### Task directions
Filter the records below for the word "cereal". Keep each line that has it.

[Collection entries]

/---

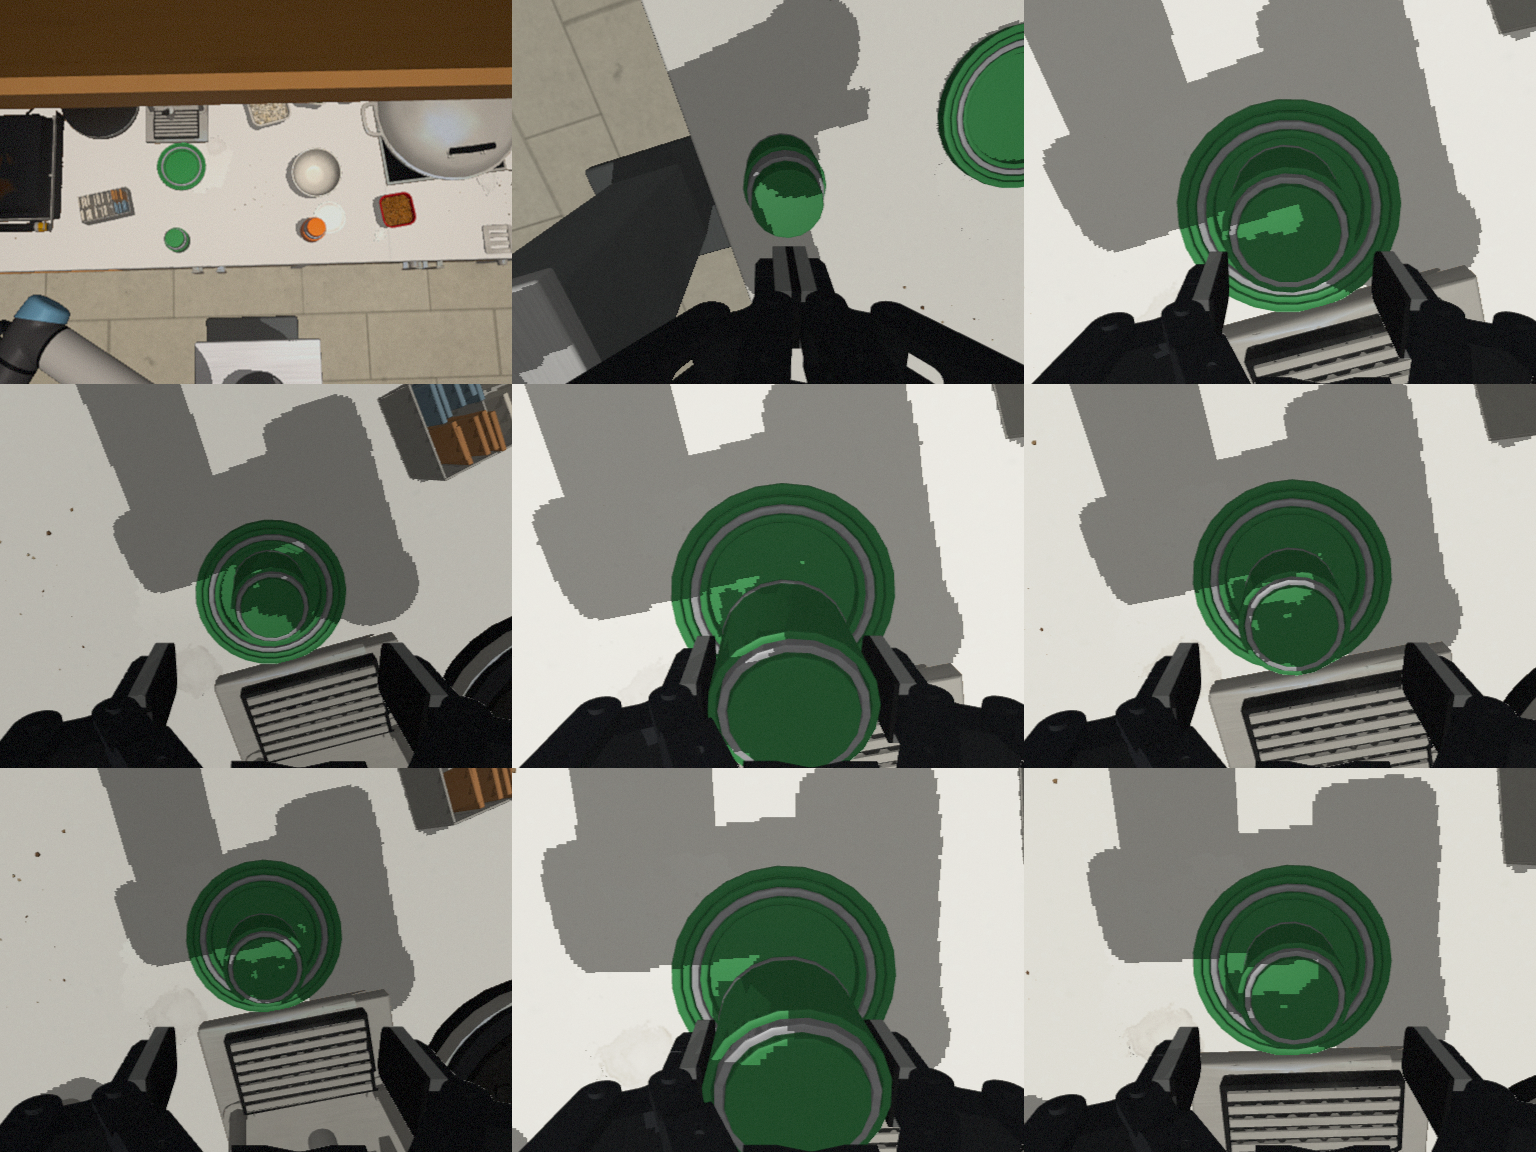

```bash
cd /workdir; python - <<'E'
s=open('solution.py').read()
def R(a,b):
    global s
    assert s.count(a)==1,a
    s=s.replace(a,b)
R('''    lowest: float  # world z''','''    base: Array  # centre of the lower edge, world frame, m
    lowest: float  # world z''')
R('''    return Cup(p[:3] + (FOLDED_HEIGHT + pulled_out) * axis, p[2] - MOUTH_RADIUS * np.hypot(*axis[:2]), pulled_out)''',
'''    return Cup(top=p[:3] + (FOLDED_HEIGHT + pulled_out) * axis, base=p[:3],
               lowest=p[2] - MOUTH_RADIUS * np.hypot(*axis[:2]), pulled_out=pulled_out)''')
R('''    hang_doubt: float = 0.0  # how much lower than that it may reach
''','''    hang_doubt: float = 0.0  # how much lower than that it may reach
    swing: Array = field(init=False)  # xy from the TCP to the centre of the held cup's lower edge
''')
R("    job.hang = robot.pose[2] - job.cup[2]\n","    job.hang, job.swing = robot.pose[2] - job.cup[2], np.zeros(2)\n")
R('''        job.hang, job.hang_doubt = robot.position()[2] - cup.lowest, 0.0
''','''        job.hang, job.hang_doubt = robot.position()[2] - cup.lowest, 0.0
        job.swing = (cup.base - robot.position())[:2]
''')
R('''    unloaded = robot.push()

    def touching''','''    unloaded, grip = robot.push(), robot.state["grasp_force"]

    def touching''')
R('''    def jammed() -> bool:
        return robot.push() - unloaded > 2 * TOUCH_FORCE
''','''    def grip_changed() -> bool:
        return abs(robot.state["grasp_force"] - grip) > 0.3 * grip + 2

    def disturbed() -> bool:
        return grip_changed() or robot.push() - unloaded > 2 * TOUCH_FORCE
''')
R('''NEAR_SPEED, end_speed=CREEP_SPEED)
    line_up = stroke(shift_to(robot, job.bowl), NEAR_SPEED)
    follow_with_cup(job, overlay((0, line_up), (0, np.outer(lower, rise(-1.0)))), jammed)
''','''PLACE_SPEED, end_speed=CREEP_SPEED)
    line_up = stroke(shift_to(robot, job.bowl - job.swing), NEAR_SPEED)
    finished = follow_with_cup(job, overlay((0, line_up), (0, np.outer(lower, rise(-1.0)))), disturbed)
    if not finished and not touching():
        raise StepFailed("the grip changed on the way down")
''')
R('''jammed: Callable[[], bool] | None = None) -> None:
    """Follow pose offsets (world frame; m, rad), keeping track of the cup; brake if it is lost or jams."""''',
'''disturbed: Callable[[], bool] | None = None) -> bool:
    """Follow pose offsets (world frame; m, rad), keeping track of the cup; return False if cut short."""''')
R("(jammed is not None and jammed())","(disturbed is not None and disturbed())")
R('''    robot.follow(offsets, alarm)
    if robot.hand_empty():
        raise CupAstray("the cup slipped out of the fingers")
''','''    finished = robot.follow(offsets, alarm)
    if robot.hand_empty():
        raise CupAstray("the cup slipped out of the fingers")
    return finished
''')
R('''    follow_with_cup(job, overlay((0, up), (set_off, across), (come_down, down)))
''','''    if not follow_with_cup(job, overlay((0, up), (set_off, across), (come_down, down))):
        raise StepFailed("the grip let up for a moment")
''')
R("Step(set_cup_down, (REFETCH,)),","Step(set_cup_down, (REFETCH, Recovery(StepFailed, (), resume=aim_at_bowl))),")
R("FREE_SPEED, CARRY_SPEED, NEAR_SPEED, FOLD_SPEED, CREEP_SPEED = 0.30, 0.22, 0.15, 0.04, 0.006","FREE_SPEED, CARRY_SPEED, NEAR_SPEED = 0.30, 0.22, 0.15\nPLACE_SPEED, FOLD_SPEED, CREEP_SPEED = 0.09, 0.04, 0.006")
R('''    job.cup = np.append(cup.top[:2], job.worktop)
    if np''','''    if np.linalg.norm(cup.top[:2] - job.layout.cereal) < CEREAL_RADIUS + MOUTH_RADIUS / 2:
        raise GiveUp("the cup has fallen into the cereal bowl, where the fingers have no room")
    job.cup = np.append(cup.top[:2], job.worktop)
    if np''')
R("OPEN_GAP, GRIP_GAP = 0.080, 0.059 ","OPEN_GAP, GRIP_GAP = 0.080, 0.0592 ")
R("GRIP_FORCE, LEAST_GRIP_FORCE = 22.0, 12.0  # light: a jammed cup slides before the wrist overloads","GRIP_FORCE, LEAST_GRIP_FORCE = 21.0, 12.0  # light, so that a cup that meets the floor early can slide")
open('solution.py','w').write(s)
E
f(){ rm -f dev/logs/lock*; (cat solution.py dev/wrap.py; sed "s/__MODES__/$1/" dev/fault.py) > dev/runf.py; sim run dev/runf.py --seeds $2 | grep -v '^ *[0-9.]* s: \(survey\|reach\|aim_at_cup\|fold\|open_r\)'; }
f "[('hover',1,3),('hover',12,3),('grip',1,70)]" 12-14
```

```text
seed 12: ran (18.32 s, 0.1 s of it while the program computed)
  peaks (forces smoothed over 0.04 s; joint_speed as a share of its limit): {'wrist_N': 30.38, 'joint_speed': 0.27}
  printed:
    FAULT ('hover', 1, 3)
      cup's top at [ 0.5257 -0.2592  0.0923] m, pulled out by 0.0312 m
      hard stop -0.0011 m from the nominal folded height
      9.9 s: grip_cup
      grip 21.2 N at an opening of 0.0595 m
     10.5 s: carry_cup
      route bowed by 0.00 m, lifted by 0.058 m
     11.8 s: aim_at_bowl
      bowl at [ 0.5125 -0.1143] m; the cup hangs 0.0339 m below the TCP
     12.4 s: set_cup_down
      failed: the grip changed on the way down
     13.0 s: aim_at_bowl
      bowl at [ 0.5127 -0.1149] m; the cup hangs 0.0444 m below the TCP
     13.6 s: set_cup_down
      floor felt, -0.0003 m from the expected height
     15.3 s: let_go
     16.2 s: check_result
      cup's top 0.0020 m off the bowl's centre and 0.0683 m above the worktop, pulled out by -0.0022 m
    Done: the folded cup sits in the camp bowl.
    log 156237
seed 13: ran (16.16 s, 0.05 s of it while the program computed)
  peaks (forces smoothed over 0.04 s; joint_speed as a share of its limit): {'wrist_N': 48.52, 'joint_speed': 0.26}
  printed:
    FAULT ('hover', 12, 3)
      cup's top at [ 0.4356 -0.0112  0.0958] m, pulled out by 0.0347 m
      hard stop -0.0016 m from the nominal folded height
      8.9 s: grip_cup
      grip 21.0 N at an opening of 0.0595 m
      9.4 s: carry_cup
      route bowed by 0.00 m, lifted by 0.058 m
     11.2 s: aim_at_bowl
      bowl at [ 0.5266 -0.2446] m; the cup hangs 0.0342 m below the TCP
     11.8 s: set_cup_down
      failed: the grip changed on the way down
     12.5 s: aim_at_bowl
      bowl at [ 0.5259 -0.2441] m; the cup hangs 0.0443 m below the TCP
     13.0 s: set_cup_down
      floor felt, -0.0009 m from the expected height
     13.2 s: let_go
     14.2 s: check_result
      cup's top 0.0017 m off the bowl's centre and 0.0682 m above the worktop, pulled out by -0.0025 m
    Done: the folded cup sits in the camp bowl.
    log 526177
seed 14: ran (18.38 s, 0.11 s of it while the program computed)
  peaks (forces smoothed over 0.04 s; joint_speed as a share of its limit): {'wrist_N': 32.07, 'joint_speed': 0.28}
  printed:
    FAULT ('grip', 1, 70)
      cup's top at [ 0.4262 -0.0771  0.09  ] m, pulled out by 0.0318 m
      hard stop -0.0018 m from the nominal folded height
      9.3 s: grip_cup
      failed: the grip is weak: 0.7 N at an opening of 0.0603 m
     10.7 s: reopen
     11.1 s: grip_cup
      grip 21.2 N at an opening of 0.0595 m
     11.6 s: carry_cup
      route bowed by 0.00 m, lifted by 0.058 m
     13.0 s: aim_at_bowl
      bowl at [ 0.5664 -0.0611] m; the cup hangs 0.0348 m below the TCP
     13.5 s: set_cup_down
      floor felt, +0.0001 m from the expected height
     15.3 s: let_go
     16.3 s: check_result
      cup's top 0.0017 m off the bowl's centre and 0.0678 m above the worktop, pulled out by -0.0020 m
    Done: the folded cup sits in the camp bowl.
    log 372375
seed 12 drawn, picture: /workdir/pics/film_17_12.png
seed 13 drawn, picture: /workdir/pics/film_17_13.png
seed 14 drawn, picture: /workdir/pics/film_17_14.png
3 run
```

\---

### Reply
    if np''','''    if np.linalg.norm(cup.top[:2] - job.layout.cereal) < CEREAL_RADIUS + MOUTH_RADIUS / 2:
        raise GiveUp("the cup has fallen into the cereal bowl, where the fingers have no room")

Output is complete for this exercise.